The relationship between Bennett and the Post was later clarified by Lukoskie's CIA boss, Eric Eisenstadt. In a memo to the Deputy Director of Plans, Eisenstadt wrote that Bennett "has been feeding stories to Bob Woodward of the Washington Post with the understanding that there be no attribution to Bennett. Woodward is suitably grateful for the fine stories and by-lines he gets and protects Bennett (and the Mullen Company)." (5)
Hunh! It's enough to make you wonder, though not, apparently, enough to make the press wonder. But this is what the Deep Throat mystery is all about. It's not just a parlor game to canonize yet another celebrity. Rather, it's a question of deciding whether or not the Post's coverage was manipulated by a cabal of spooks who were working to destroy an unpopular president.

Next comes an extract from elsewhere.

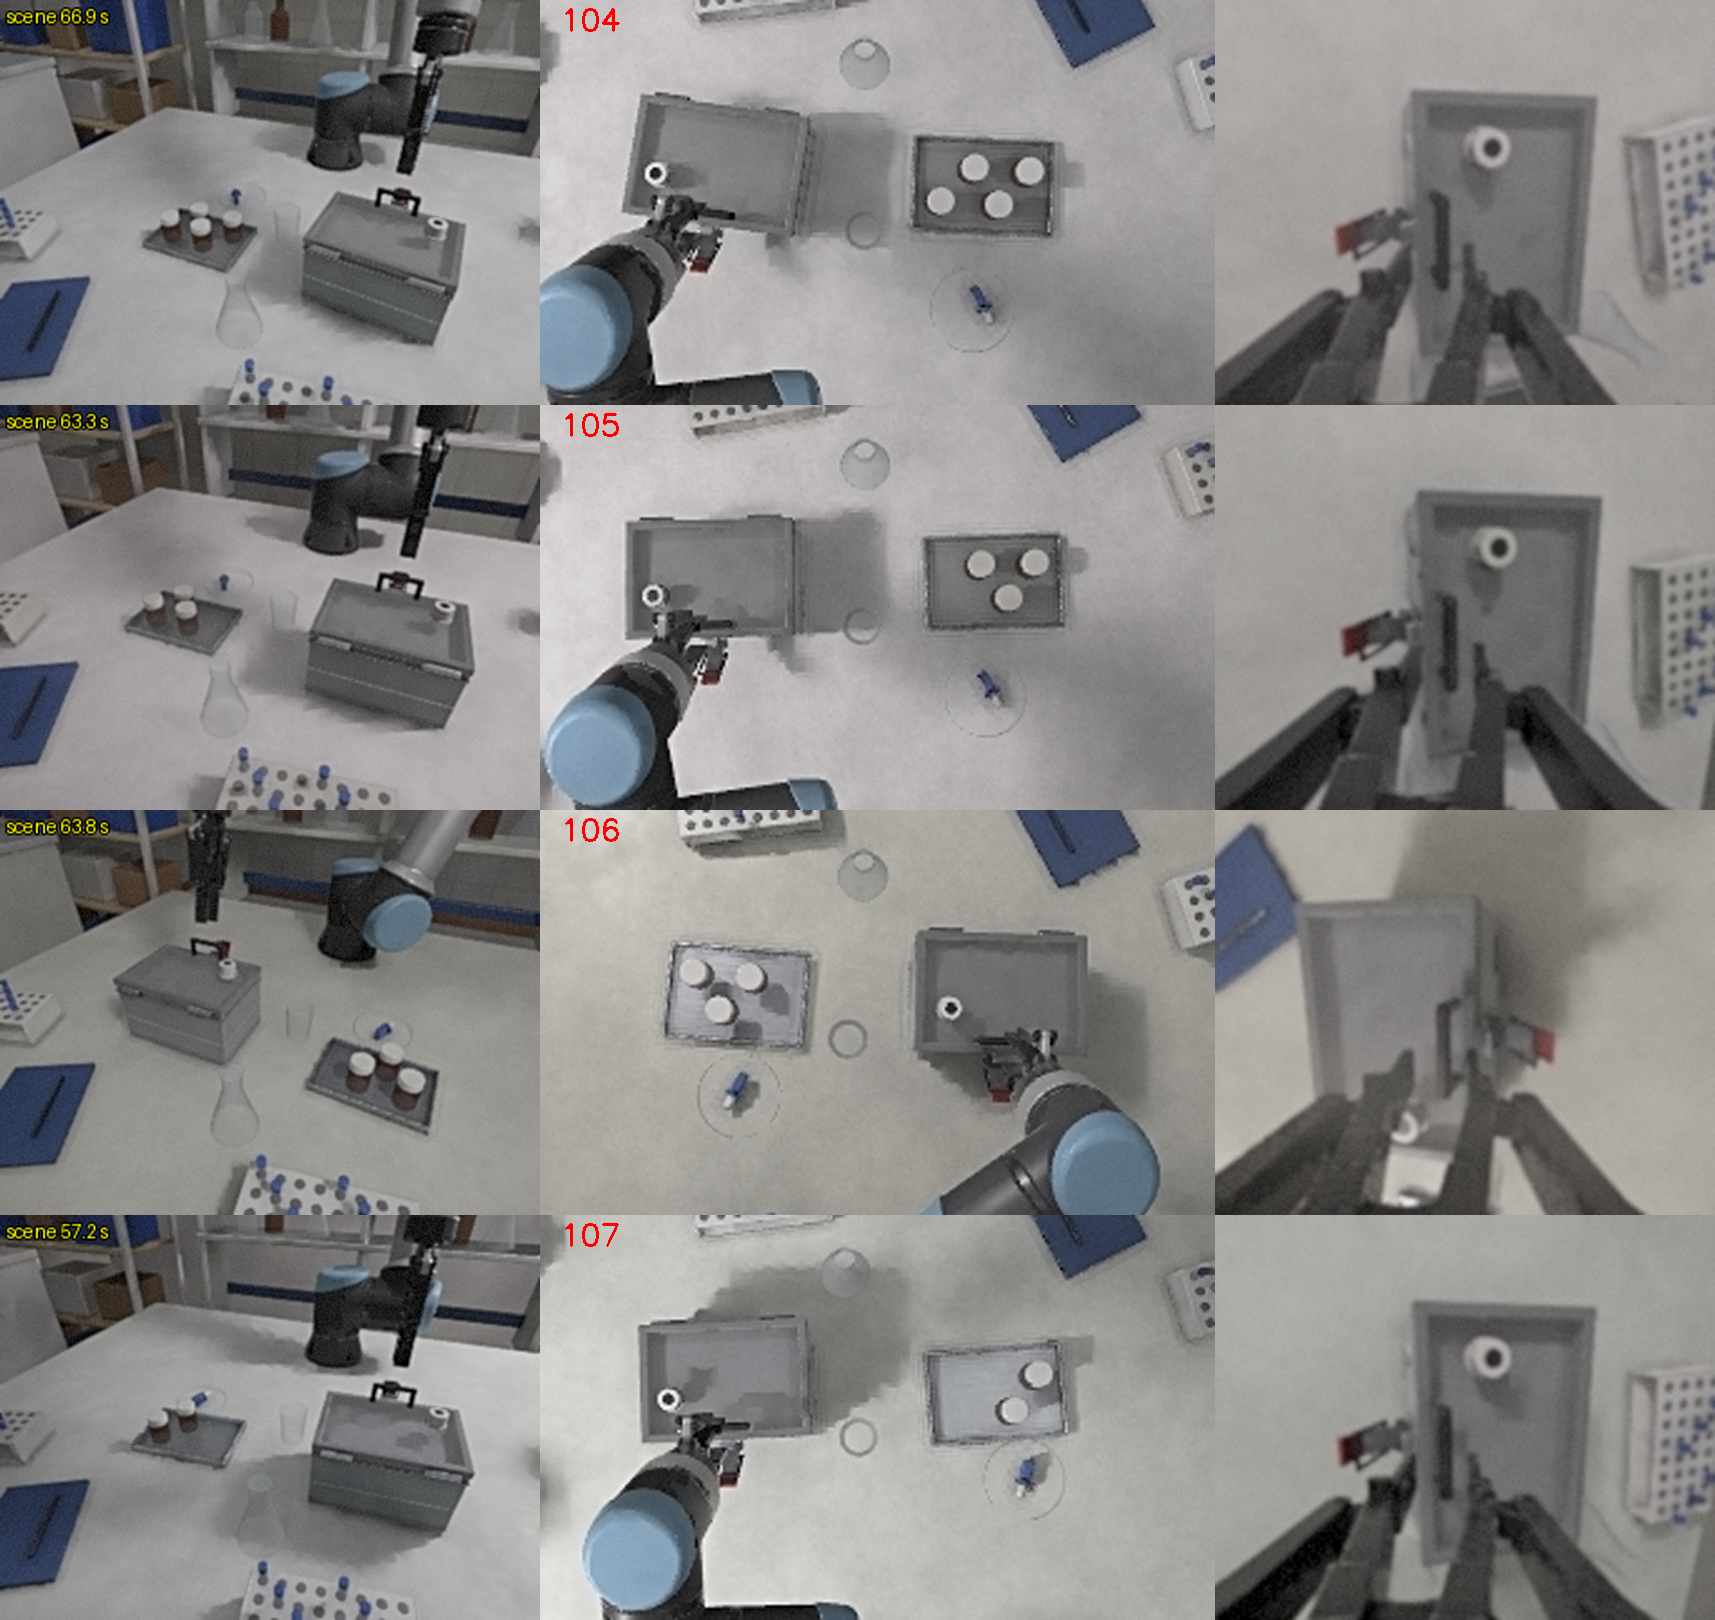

This is, of course, a conspiratorial point of view. Most of the press has embraced Mark Felt as the celebrity de jour and, toward that end, the only motive they impute to his behavior is a love of country. And that is what's likely to be taught in the schools.
More cynical observers, however, will point to the fact that FBI Director Hoover died a few weeks before the Watergate break-ins, and will suggest that his second-in-command, Mark Felt, went after the Nixon Administration because he was disappointed at not being named to take Hoover's place.
That's possible, of course, but even if Felt didn't get to be Director, he got the next best thing. That is, he got the files. Within hours of Hoover's death, Felt took charge of the Hoover's Official and Confidential files---including one that was headed "Black-Bag Jobs." The fate of other files in Hoover's executive suite, including the Director's Personal and Confidential files and the so-called "Do Not File" files, remains a mystery. (6)
Now that we know that Mark Felt is Deep Throat, it would be grand to ask him about the Director's missing files, his view of Yeoman Radford's spying, and his reasons for going to the press, rather than to the Justice Department, with his concerns about Watergate. It's clear, however, that his family has no intention of making the old man available. He is, after all, 91-years-old and not entirely well.